What was even more peculiar for Graham, was to openly tell President Trump “I told the President, you’re right to want to reduce our commitment. You’re right to want to lower our cost”. Graham even went as far as to critique foreign interventionism, proclaiming “18 years later, what have we found? Al Qaeda’s still there. ISIS is there… We can’t do in Afghanistan what we did in Iraq… I’d like to end the war. And the only way you ever end a war is to get the two sides talking”. For a split second, Graham’s sentiment was reminiscent of Ron Paul’s 2008 and 2012 campaigns.

This phenomenon has big implications for Trump’s guiding of the GOP. Just in the 2016 election, Graham referred to Trump as a “jackass”. Now, he has realized that to remain relevant within the Party, he must adapt.
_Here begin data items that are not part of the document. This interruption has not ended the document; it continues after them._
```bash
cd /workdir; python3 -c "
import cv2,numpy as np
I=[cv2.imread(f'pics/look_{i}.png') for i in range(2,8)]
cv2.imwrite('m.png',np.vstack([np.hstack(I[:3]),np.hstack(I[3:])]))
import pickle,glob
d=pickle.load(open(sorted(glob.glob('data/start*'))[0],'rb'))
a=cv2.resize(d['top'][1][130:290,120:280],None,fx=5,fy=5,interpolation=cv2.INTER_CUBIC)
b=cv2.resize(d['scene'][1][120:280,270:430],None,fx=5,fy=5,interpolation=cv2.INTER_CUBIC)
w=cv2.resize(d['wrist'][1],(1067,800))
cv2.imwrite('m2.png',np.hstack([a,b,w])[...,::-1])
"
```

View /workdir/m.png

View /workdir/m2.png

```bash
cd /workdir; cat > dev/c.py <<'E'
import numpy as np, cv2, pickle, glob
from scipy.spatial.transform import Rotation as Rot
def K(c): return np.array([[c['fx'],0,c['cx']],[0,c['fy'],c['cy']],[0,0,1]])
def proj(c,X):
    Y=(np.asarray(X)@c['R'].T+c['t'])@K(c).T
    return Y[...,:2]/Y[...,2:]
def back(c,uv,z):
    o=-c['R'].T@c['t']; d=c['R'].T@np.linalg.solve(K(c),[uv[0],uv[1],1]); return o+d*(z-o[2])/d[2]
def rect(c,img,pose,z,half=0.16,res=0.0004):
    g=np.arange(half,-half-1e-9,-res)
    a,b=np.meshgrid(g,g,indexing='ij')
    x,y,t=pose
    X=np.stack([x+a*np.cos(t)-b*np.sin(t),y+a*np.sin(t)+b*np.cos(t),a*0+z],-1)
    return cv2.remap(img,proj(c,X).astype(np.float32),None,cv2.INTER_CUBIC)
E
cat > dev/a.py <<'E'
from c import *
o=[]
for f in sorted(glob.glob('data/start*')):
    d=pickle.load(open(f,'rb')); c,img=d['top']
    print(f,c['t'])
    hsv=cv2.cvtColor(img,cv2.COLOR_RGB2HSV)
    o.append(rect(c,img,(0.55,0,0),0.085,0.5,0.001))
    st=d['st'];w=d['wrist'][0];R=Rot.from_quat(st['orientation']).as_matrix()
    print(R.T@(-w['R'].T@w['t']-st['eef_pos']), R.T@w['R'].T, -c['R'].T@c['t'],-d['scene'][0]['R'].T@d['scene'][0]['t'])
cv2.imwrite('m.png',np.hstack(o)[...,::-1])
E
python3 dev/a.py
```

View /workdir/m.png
This is true for many others as well, including Chuck Grassley and Donald Rumsfeld, neither of which one could hardly characterize as populists.

Trump’s “taking over” of the GOP has made its way into foreign policy. It has radically changed the direction of the Republican Party in ways one could have never conceived. Trump has embodied a volatile, “pufferfish” approach in foreign policy, one that could potentially swing the wrong way and lead to great cataclysm. So far however, it has had some implications of restraint, and has forced the neocon establishment to make changes in their conduct.